Factor investing (FI) is a strategy increasingly adopted by investors as a third style of investing, in addition to active and passive investing. It seeks to combine the advantages of active and passive investment strategies. The objective is to obtain alpha (excess return of an investment over the return of a benchmark index) and increase diversification at a lower cost than traditional active management, although slightly higher than the simple index investing.
The problems inherent in both actively and passively managed strategies have been instrumental in the rise of FI. Actively managed strategies are generally based on an allocation of conviction, sometimes leading to bias; and they attract higher fees than passive investing in their pursuit of above benchmark returns. However, in the recent past, most actively managed large cap funds have struggled to outperform the benchmark. Investing in the Nifty 50 index fund, or ETF, is an example of a passive strategy, in which you can never outperform the Nifty 50 index because of expenses. The FI offers the benefits of active and passive investing as it aims for a transparent, low-cost framework, with a quest to generate higher returns.
Much research has already been done on this strategy globally; over 300 factors have been identified and their performance has been monitored for decades. Simply put, a factor is any characteristic that explains the risk and return of a group of securities. There may be one or more factors necessary to analyze, explain and develop investment strategies.
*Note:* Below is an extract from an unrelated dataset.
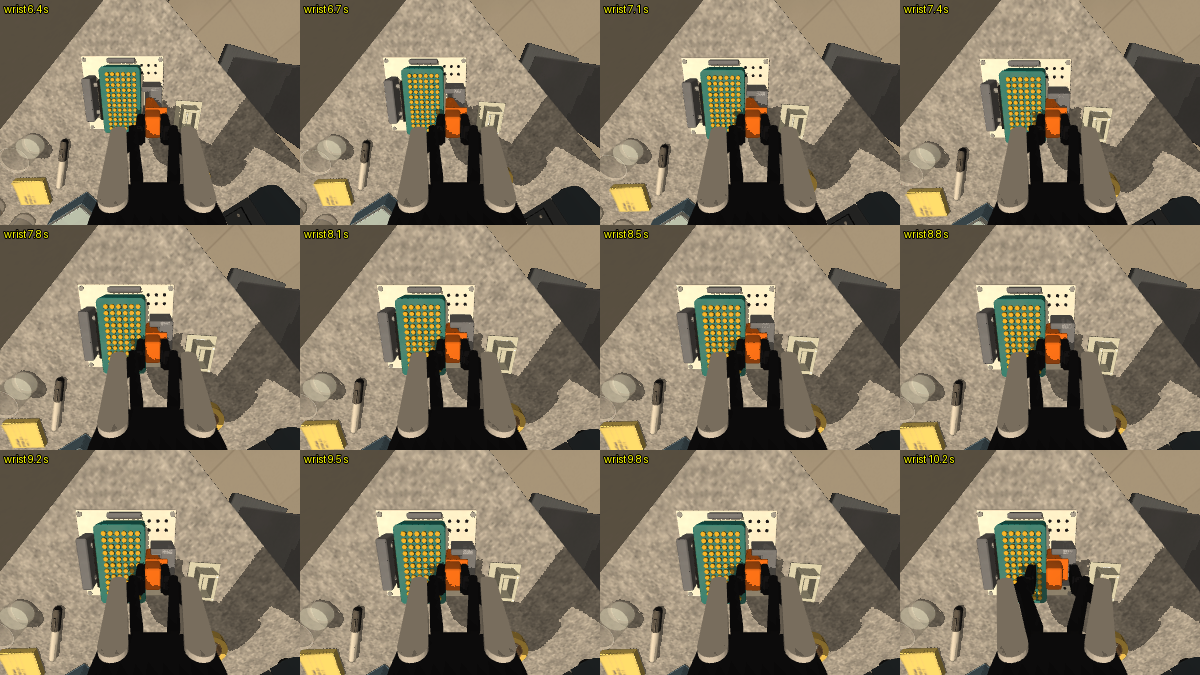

Some common simple factors are quality, value, alpha, and low volatility. A combination of two or more factors results in multiple factors such as low grade volatility and low alpha grade volatility. As Andrew Ang, a pioneering factor investing scholar at Columbia University, put it, “Just as’ eating well ‘requires you to look at food labels to understand nutrient content,’ invest well. Means examining the labels of the underlying risk factor classes. It’s the nutrients in food that matter. Likewise, it’s the factors that count, not the asset labels. “
There are different approaches to using factors in an investment strategy, commonly referred to as “smart beta,” which has gained popularity in recent years. Smart Beta is a simple and transparent form of FI. The growth of smart beta stems from two main sources: dissatisfaction with traditional active strategies and evidence that simple rules-based approaches can outperform market-cap-weighted indices.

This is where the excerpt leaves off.